2. But though the weak Christian be of the same mind so far as he is sanctified, yet is he much more easily tempted into a wrangling censoriousness against his teachers, though they be never so able and holy men; and by seducers may be drawn to oppose them, or speak contemptuously of them, as the Galatians did of Paul, and some of the Corinthians; accounting him as their enemy for telling them the truth when lately they would have plucked out their eyes to do him good; Gal. iv. 15, 16.

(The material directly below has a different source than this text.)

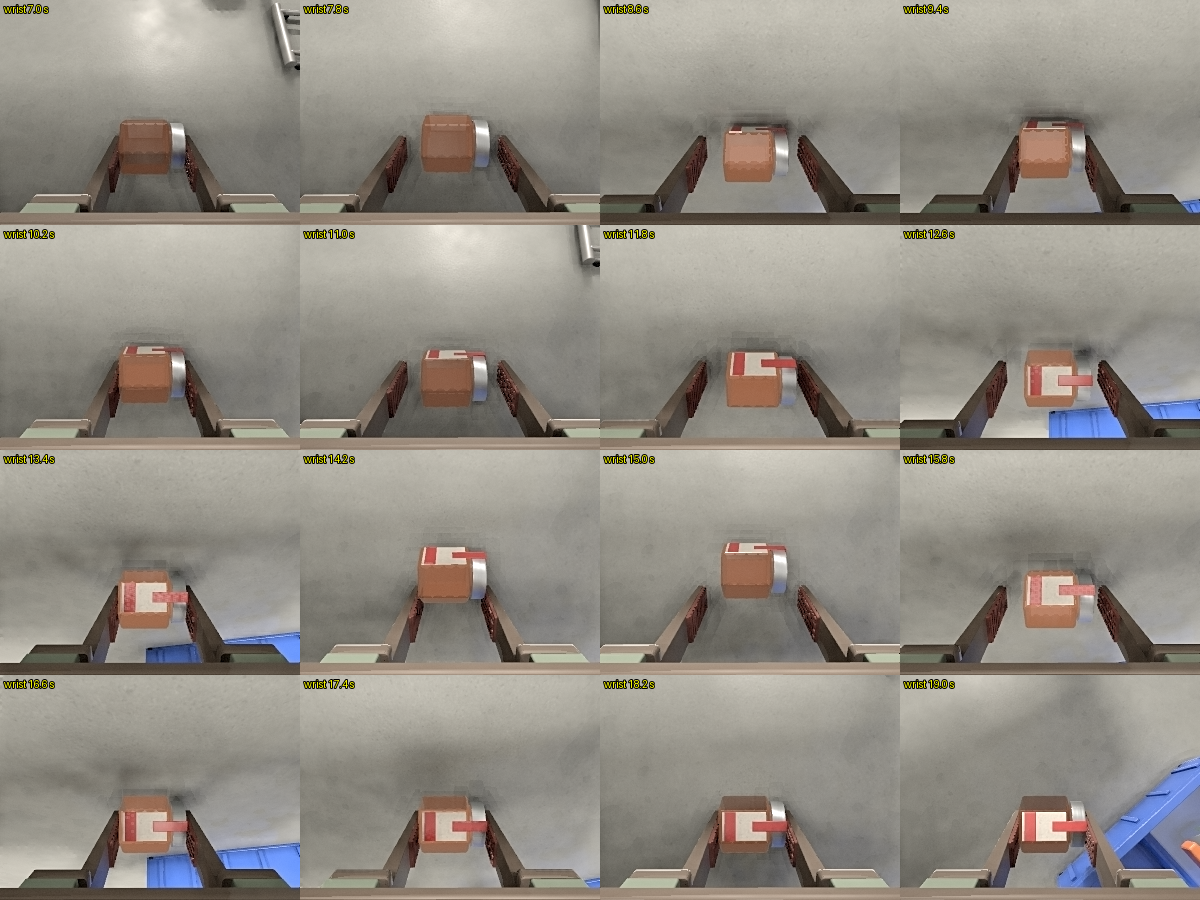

3. But the hypocrite is most easily engaged against them, either when they grate upon the guilt of his former sin, or open his hypocrisy, or plainly cross him in his carnal interest, or else when his pride hath conquered his sobriety, and engaged him in some sect or erroneous way, which his teachers are against, and would reduce him from ; John vi. 66. Mark v. 27. 2 Chron. xxv. 16.

LVIII. 1. A Christian indeed is one that hath stored up such manifold experience of the fulfilling of God's promises, and the hearing of prayers, and the goodness of his holy ways, as will greatly fortify him against all temptations to infidelity, apostasy, or distrust. No one hath stronger temptations usually than he, and no one is so well furnished with weapons to resist them. The arguments of most

others are fetched out of their books only; but he hath moreover a life of experience to confirm his faith, and so hath the witness in himself. He hath tried and found that in God, in holiness, in faith, in prayer, which will never suffer him to forsake them. Yea, it is like that he hath upon record some such wonders in the answer of prayers, as might do much to silence an infidel himself. I am sure many Christians have had such strange appearances of the extraordinary hand of God, that hath done much to destroy the remnants of their own unbelief; Psal. lxvi. 16.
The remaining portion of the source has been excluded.